7 Electronic Check Payments FAQs Answered

If you are still using paper checks, now is the right time to switch to electronic checks. eChecks are a digital version of paper checks.  There are several benefits of eChecks. eCheck processing rates are lower than card processing fees. They are inherently more secure and processed much faster than paper checks.

Before you start using eChecks, learn everything there is to know about them. To help you get started, we attempt to answer some Electronic Check Processing FAQs.

#1. What are some Business Benefits of eChecks?

Also known as online checks/internet checks/direct debit, eCheck payment processing services are a digital version of paper checks. Issuing paper checks can be up to  10 times costlier than making electronic payments. eChecks are more secure than paper checks and reduce the potential for errors and fraud.

eChecks benefit the environment and can help reduce greenhouse emissions produced while manufacturing and transporting paper checks. Paper checks get lost, misplaced, or damaged easily. You do not have to worry about losing or damaging your eChecks (as they are intangible).  Also, eChecks cannot be altered, forged, or copied.

#2. What is the Difference Between eChecks, Electronic Funds Transfer, and Wire Transfer?

Electronic funds transfer or EFT is an umbrella term that covers different types of electronic payments such as eChecks, local bank transfers, ACH transfer, PayPal payments, and direct deposits.

Wire transfer/credit transfer/bank transfer is one of the most effective ways to move money fast from one person or entity to another. It is an electronic transfer and can be made through a transfer of cash at a cash office or from one bank account to another.
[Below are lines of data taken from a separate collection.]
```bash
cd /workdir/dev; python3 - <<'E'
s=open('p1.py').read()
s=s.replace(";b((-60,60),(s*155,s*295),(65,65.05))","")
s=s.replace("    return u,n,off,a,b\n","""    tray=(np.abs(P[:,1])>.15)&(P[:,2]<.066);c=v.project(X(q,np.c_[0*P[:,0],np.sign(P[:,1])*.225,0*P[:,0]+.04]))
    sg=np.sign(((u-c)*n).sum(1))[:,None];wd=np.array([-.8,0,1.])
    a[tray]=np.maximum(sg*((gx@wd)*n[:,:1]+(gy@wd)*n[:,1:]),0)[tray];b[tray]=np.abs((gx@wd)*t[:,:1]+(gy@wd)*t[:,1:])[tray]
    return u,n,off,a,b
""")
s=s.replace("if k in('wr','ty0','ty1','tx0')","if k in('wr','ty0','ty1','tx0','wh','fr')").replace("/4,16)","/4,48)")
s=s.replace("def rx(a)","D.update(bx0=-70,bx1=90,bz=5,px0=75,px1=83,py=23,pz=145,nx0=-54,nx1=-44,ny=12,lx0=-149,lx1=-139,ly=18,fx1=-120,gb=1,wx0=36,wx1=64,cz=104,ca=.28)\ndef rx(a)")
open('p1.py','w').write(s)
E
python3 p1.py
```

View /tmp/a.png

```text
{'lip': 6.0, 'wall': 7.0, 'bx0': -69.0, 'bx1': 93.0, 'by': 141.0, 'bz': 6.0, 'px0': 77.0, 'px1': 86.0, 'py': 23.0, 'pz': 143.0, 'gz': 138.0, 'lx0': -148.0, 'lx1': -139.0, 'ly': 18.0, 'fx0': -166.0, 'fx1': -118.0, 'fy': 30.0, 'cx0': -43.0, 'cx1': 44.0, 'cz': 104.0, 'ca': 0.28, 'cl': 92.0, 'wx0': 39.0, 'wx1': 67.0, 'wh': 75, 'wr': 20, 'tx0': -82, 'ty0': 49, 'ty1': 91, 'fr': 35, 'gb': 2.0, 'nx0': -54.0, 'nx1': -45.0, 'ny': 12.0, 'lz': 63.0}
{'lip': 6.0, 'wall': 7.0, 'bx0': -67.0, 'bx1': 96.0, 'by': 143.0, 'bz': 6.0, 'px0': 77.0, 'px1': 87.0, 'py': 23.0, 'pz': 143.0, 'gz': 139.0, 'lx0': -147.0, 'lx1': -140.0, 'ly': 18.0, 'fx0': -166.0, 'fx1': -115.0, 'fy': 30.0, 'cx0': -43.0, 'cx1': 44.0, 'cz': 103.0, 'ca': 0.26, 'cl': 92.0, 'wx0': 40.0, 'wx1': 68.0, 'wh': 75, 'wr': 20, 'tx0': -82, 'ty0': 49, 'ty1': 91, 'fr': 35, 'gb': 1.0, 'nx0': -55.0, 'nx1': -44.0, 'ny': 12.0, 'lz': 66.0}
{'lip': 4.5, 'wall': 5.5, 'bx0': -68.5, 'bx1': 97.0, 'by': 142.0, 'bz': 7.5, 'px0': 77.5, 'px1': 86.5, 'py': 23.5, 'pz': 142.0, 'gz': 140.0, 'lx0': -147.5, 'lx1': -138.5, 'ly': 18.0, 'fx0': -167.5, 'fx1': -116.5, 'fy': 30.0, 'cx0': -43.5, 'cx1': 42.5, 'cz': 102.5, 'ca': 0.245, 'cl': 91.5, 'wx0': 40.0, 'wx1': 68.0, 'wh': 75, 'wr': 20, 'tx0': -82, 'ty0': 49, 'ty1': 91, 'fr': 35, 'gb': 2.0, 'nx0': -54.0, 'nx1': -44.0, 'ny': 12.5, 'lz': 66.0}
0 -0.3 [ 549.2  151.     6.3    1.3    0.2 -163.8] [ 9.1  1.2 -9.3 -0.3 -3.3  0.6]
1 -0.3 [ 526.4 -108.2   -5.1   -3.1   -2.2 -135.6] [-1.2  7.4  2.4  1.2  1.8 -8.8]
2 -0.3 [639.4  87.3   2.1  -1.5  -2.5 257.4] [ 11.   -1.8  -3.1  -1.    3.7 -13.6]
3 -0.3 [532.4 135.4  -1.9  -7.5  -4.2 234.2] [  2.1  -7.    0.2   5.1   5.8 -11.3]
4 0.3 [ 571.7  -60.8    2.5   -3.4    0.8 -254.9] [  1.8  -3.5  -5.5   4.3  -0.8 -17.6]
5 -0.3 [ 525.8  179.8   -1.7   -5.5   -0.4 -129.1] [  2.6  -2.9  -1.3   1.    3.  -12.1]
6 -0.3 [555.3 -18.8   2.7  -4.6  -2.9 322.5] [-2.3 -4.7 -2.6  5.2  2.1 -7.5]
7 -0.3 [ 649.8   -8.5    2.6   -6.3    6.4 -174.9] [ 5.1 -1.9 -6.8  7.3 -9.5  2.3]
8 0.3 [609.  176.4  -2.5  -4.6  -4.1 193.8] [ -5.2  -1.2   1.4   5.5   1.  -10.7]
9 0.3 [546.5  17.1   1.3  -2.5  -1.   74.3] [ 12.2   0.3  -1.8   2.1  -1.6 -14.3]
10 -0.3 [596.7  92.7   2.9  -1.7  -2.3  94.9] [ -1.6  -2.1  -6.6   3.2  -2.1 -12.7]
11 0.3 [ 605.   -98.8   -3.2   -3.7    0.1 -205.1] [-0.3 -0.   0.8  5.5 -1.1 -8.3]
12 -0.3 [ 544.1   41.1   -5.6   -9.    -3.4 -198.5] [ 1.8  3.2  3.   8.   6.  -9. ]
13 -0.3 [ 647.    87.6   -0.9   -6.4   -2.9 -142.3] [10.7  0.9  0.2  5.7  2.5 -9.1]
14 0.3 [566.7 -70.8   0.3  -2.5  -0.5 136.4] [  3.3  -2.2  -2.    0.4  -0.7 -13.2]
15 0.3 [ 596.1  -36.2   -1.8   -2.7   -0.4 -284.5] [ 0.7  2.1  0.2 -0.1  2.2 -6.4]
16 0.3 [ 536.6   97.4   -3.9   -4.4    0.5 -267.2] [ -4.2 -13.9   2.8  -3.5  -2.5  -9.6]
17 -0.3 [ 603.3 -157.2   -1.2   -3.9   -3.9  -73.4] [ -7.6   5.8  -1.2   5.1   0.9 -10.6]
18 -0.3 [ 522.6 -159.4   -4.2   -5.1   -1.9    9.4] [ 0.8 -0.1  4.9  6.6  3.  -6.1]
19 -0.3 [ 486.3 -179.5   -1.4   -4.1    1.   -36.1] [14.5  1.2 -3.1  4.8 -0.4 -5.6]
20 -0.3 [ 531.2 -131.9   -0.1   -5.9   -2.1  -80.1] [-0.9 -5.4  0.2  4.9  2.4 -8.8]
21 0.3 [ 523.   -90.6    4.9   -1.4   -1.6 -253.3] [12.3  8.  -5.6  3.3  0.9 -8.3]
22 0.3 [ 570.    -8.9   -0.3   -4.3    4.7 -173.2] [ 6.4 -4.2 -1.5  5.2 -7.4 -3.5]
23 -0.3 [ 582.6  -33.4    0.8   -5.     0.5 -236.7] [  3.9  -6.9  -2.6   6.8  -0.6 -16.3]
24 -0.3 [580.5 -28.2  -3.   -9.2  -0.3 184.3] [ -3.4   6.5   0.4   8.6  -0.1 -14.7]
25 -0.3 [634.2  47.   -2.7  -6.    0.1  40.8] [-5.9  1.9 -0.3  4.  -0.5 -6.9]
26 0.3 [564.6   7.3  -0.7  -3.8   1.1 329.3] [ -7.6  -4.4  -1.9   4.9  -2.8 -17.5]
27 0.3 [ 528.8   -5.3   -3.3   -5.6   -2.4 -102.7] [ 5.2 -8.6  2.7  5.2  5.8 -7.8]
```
Unlike ACH transfers, wire transfers cannot be processed in batches and cost more than them. Wire transfers cannot be reversed and are considered less secure than ACH transfers.

#3. How is an eCheck Processed?

eChecks are Processed in four stages

  • Authorization: In this stage, the merchant must request the payer to authorize the transaction. Authorization can be provided through an online form or over the phone. Once the payee obtains the payer’s authorization, they transfer the information to the electronic check processing company 
  • Processing: The payment processor can initiate the fund’s transfer process by manually entering information into the payment processing software
  • Finalization: The electronic check payment processing company verifies the accounting and routing numbers. If the information is accurate, the transaction enters the ACH system.
  • Deposit and confirmation: The funds are transferred from the payer’s account to the payee’s account. Both the payer and the payee receive confirmation through email

#4. What are Some eCheck Security Features?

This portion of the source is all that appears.